Ms. Hugger liked me sometimes. She had a boyfriend named Sven and she was going for the all-time teaching record of one year with Sara Malvern. There should have been a plaque.

I looked up from my notebook. “Partially.”

I only talk to four people: my mom sometimes, my dad always, Ms. Hugger sometimes, and my current psychiatrist, Dr. Ring, on Tuesday nights. I hadn’t talked to anyone else for three years, six months, and eleven days. It was a Tuesday, so it was going to be a very talkative day.

“Can I have your full attention?”

I considered that. I was drawing a picture of myself standing on the bridge of the Starship Enterprise, which probably wasn’t critical.

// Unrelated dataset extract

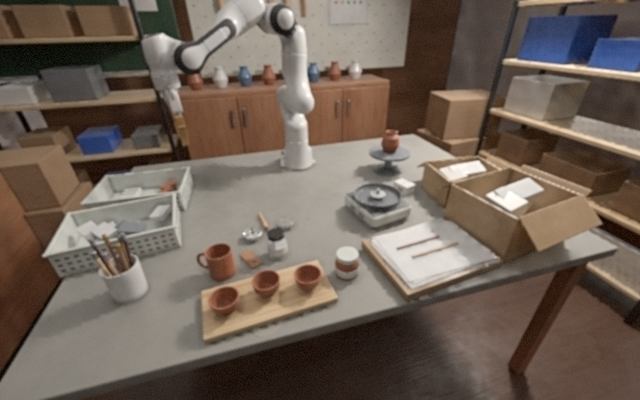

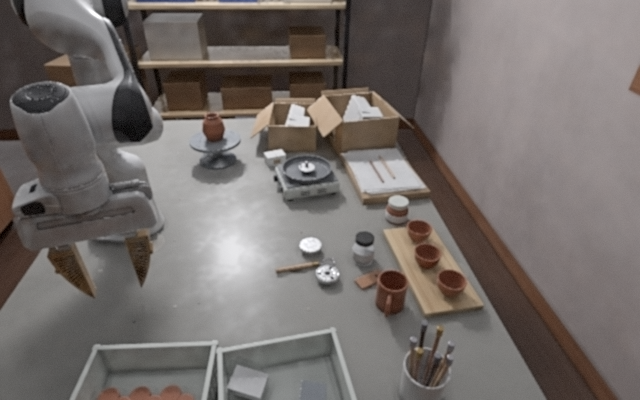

“Yes,” I said, putting my pen down.

“Thank you.” She turned back to the board. “Now, if you carry the six—”

“Can I put my head down?”

Sometimes I do that during the day. I don’t sleep or anything. Not usually. I just let the world go quiet.

“We’re almost done—” she said.

“The answer is forty-six,” I murmured, making a nest with my arms.

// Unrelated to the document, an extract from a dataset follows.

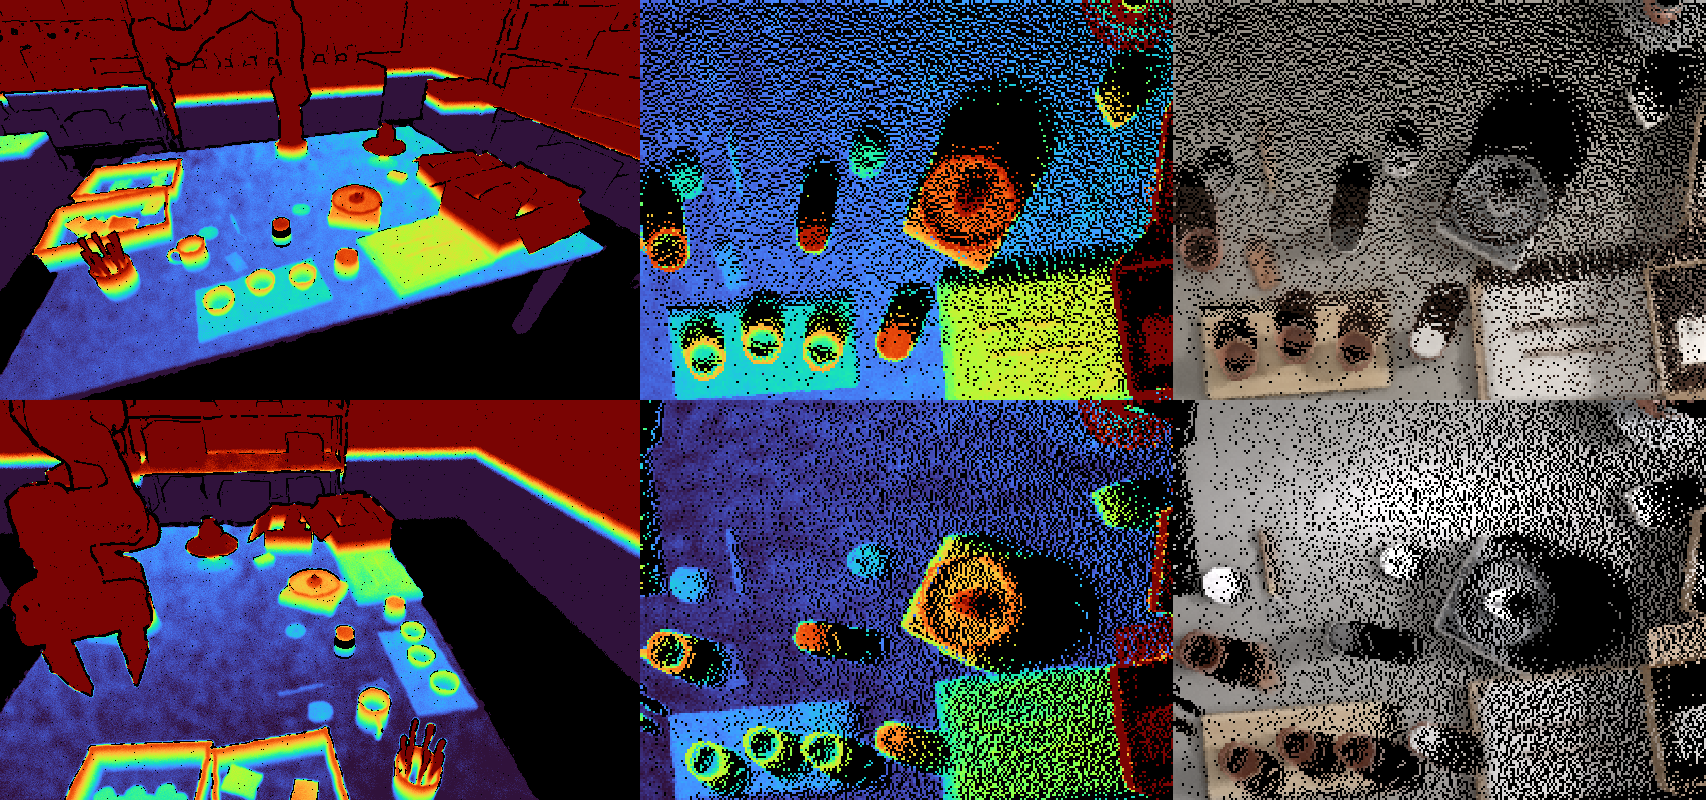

I heard her drawing out the problem and mouthing out the answers as I put my head down. Then she sighed and sat down at her desk. She doesn’t like when I jump ahead of her, but I do it a lot. My brain solves things easily. It remembers everything. Well, except how to behave.

“What are you thinking about?” Ms. Hugger asked.

I tried to pick out one thing. “That it would be nice to be in normal class sometimes.”

She was quiet for a moment. “We can try that again one day—”

“No,” I said. “Strike that. It would be nice to be a normal student sometimes.”

Ms. Hugger walked over with a pillow. She always has one ready.

“In ten minutes we should get back to work.”

“Okay.”

She crouched down next to me and spoke softly. “Are you about to start a Game?”

I had my eyes open, but they were full of sweater. “I don’t know. Maybe.”

“Which one?”

I thought about that. I could feel the tightness in my chest, like a bubble being blown up and stretching out just below my lungs, pushing everything out … the air and the calm and Sara.

“False Alarm, I think,” I whispered.

It was the Game that meant panic attack.

“What do you call a fish without an eye?” she asked, squeezing my arm.

I tried to think. “What?”

“Fsh.”

I smiled into my sweater. She gave me a pat on the back and went to her desk. I had avoided a panic attack, and that was nice. But I wasn’t stupid. Normal kids didn’t have to put their heads down in class. They didn’t need Ms. Hugger to tell them jokes. And so I hugged the pillow and rocked back and forth for a little while, letting my hair fall over my eyes like someone had pulled the curtains shut. The other kids in school had a name for me. Psycho Sara.

They weren’t wrong.

 

* * *

 


A boy sat down across from me. He was new to Dr. Ring’s office.

His black hair was curly and sprinkled with blond highlights that had almost grown out. His skin was dark, even darker under his eyes. It looked like he had been crying recently. He glanced up at me, and I turned back to my magazine. Dr. Ring said I shouldn’t stare at people. It makes them uncomfortable. But the boy turned back to his cell phone, so I snuck another look.